The Alkalo, the Imam/Priest, the local Councilor, and a medical service appointee (attending midwife/nurse) will all sign this record to verify its authenticity. Information such as the name of the child, the date on which he or she was born, the name of the parents and their citizenship status (develop a citizenship code for the various forms of legal citizenship; birth, naturalization, marriage, descent etc.) All other relevant medical information can be collected at the health center/medical facility where a second set of records will be kept.

Having put in place the requirement for various signatories as attestions, no names will make the list unless absolutely verified. Once all these layers of security are put in place before the issuance of a birth certificate, it should then be made a required document to present for the acquisition of any other national document. Any citizen that presents a birth certificate to request any other national document should be granted that request automatically. This will be because the birth certificate will be rendered the most authentic national document; the acquisition of which will dispel any doubts as to citizenship status. The immigration department will be responsible for all other forms of regulating and granting citizenship of any other form.

All Alkalolu should be trained and certified as notaries for the state.  This will ensure that in the event of a lost document, the Alkalo can bring forth his copy of that document, make a duplicate and certify it as authentic.

The Alkalo, the local mosque or church as well as the local/nearest health center or hospital will all have a copy of this certificate with the same corresponding serial numbers (assigned by region) in case verification is needed in the future or a replacement.This information could gradually be loaded into a digitized database at such a time that it is feasible, affordable, and can be hack-proof. So many issues could easily be resolved with such a database such as:


  • Ease of census; with raw data collected on the spot as it occurs, the census bureau will have a much easier job collecting relevant census data by comparing the book recording births and that recording deaths within a specified period of time.


  • Voter registration; The IEC can make use of that data to know the number of eligible voters at any given election cycle and even make projections as to the number of citizens who will attain voting age eighteen years ahead.

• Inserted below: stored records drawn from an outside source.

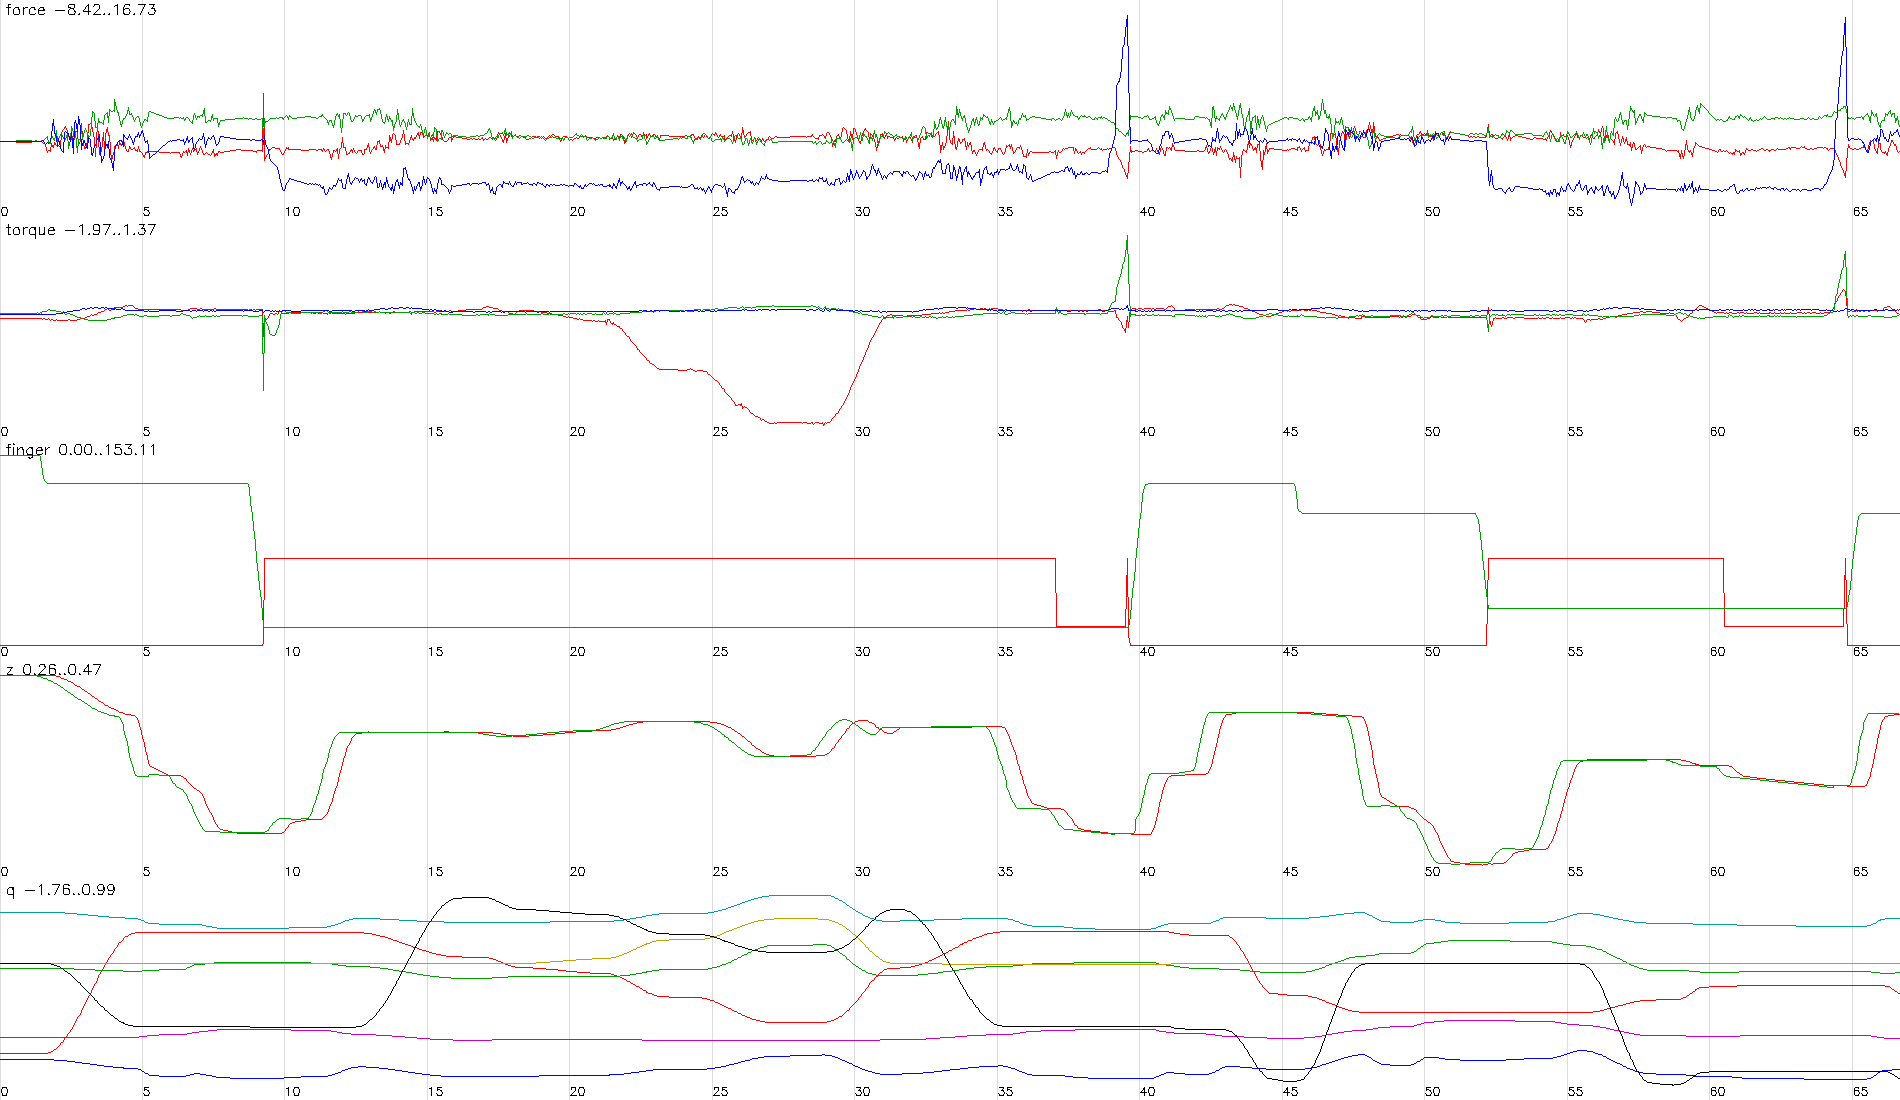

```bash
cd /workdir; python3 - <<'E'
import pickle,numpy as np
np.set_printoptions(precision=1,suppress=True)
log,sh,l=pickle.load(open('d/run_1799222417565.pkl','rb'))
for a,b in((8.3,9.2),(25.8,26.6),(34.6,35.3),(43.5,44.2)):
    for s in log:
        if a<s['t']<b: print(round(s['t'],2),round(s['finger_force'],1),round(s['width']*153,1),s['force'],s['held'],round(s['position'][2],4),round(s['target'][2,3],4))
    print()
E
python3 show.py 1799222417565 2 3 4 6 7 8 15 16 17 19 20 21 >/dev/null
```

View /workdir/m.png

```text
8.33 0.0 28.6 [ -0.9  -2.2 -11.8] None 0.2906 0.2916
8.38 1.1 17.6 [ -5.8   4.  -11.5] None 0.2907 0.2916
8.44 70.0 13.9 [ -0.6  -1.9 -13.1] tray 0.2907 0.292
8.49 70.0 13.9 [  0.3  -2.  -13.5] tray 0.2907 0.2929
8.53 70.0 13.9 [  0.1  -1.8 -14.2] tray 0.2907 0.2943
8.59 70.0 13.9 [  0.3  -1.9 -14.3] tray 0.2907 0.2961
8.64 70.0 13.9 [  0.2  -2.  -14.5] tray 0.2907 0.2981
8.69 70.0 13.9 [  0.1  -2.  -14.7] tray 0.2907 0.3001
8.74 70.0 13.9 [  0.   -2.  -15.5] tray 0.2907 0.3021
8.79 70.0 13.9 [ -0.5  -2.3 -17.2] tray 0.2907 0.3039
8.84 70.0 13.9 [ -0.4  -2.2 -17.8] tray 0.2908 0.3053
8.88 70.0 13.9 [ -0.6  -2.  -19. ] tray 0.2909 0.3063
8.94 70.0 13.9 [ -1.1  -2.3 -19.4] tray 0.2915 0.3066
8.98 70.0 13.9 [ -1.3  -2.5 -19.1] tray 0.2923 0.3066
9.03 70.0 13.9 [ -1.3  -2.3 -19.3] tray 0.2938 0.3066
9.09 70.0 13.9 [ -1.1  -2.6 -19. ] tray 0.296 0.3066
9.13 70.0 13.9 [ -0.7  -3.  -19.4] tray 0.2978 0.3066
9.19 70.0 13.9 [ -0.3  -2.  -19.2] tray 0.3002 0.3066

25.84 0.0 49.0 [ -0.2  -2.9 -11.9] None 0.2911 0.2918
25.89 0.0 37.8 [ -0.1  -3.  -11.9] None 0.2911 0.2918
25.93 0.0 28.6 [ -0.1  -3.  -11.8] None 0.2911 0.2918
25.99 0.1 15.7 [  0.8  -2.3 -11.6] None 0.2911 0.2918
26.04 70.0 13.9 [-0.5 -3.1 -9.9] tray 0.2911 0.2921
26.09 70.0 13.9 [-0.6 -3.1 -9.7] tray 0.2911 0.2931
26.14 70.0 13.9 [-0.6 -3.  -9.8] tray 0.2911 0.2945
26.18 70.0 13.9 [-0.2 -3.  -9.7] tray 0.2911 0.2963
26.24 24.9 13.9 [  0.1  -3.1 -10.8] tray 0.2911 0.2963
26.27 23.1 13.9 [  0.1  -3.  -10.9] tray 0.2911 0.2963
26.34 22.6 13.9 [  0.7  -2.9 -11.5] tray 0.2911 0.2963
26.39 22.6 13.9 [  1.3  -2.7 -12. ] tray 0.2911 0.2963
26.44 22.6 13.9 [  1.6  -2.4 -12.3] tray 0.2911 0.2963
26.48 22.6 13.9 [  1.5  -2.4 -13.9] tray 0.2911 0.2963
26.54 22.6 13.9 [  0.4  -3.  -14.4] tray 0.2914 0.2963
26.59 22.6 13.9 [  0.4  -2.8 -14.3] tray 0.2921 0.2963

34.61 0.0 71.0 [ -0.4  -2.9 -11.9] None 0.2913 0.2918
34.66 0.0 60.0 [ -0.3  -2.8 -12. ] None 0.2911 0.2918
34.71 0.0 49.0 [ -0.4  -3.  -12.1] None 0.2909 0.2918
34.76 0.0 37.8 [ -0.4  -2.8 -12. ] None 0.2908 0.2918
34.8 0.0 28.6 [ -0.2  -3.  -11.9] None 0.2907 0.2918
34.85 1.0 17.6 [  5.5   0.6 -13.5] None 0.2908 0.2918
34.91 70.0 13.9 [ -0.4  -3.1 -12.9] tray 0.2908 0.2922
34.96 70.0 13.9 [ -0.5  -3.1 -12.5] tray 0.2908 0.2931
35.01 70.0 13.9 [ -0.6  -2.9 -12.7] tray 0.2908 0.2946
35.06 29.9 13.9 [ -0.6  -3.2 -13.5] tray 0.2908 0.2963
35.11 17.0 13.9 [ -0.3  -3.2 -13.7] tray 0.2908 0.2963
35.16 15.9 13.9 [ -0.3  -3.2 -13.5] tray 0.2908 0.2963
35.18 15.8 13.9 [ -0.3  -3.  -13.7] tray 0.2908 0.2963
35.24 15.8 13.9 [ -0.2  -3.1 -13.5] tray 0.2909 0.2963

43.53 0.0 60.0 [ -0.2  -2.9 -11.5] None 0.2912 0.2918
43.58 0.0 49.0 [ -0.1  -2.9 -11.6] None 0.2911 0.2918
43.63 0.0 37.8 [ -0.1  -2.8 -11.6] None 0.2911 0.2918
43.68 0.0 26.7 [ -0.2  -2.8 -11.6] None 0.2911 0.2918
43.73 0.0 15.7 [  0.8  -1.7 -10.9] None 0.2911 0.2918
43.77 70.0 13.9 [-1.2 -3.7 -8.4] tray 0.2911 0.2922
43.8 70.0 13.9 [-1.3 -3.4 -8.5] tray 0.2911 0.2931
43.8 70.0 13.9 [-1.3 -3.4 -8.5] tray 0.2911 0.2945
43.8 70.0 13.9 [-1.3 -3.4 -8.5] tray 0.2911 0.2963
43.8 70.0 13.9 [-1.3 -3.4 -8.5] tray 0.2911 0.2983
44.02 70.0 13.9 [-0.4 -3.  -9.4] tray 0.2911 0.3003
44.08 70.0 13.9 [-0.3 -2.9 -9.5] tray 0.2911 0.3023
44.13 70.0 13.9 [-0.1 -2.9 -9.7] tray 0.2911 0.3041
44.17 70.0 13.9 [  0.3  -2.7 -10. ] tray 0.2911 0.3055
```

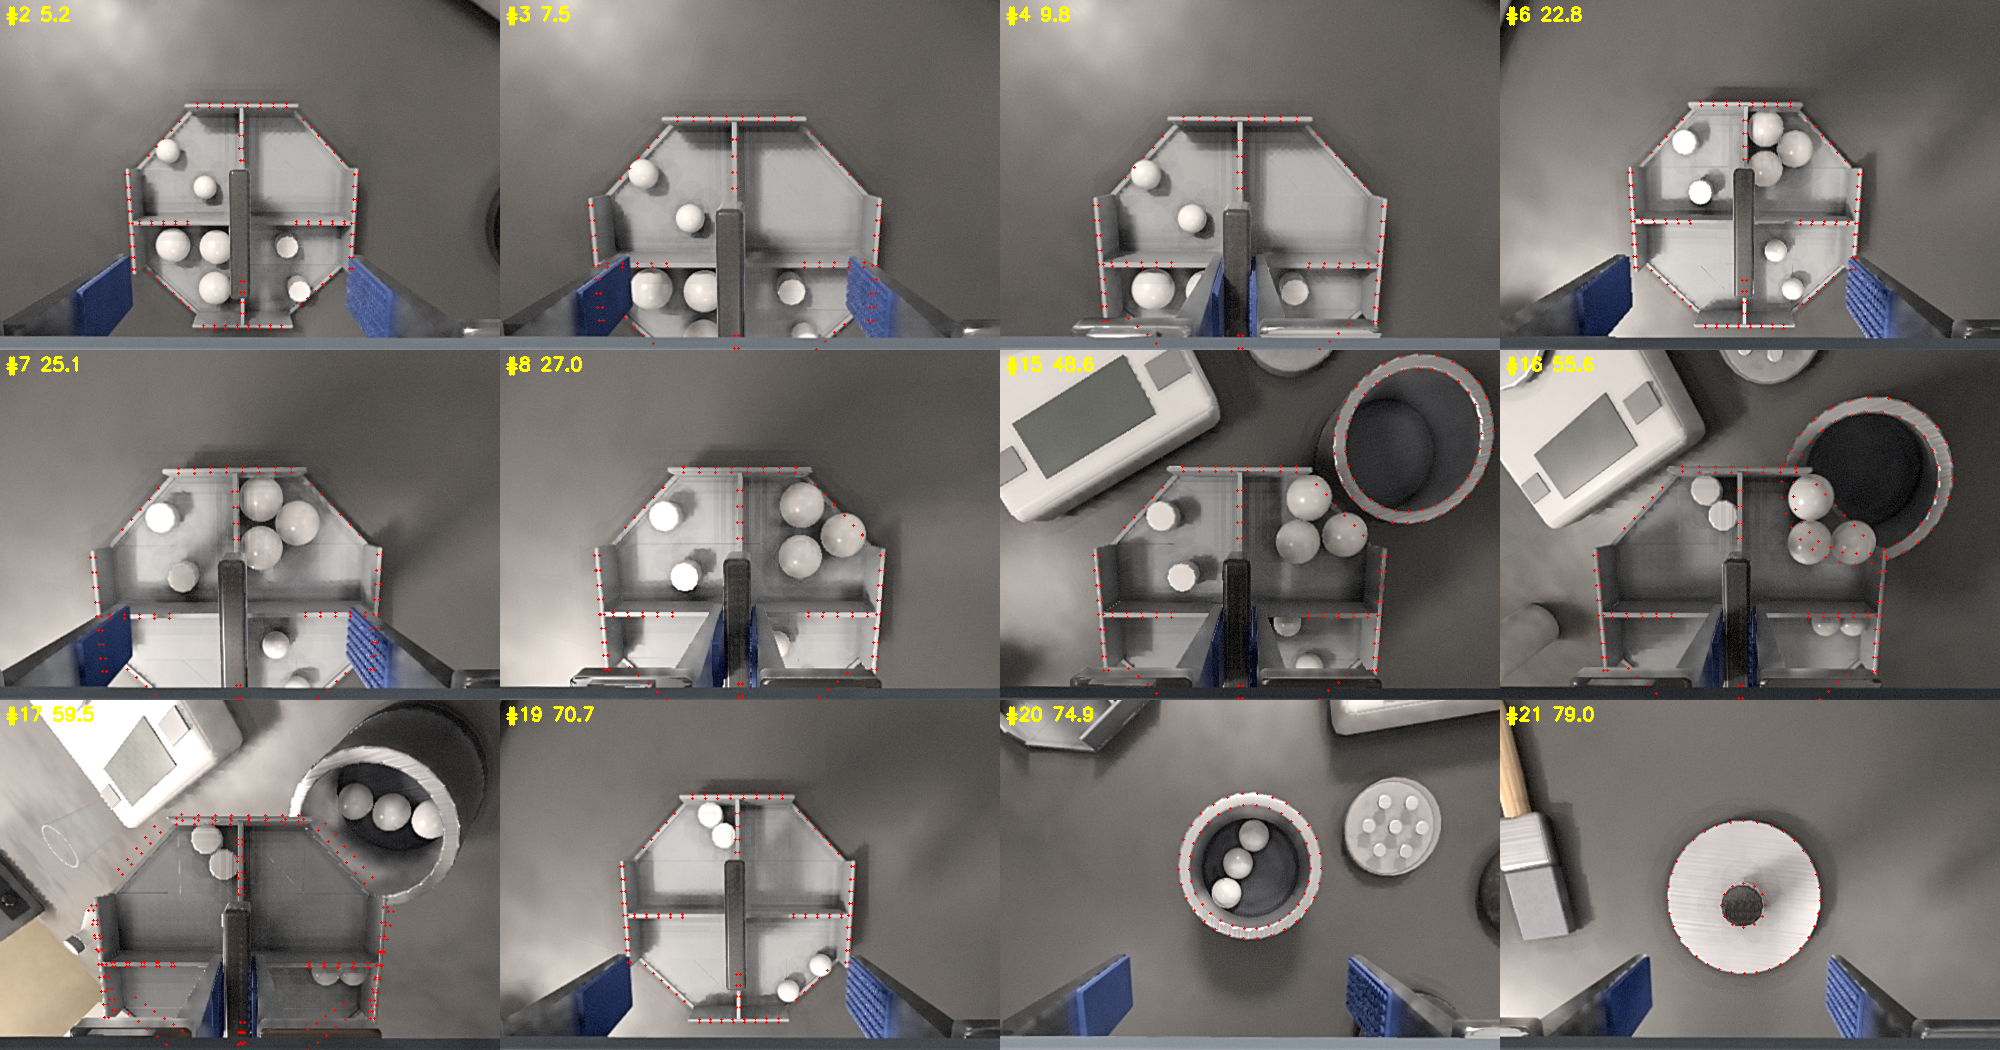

The need for voter registration and issuance of voters’ cards will be done away with once the system is rendered fraud proof. All that will be needed will be some form of nationally issued identification document to cast a token at an election. A mailing system can be introduced to collect voter information that may be election specific which means a functioning postal system.
  • Expected school enrolments every academic year; this number can be easily tabulated to determine the resource capacity of each school for proper planning. The student/teacher ratio, classroom capacity and other logistics can be planned ahead when this raw data is available. So much information can be easily accessed for effective public policy decisions and social service delivery.


  • A citizen’s profile; where a file could be easily made available to the local police unit and records inserted as they occur. This will help the person, as well as all agencies that require police reports as background checks…these are currently cooked up.
NB: the mosques and churches as well as the Alkalo should all house offices for record keeping. What sermon was delivered on what day, what occasion, by which Imam/Pastor (biography needed), who was married in that mosque/church to whom and on what date etc. these institutions should go beyond their traditional limitations and adjust to modern realities. A lot of our history is obscure because of poor record keeping, we can start now and a century or millennia from now, our progeny will be able to trace history back to us and build an accurate family tree. These historical records can be preserved in the best ways experts deem suitable. And the good news is that once this system is instituted, it will be entirely cost free as all these institutions already exist, they just need to be functioning.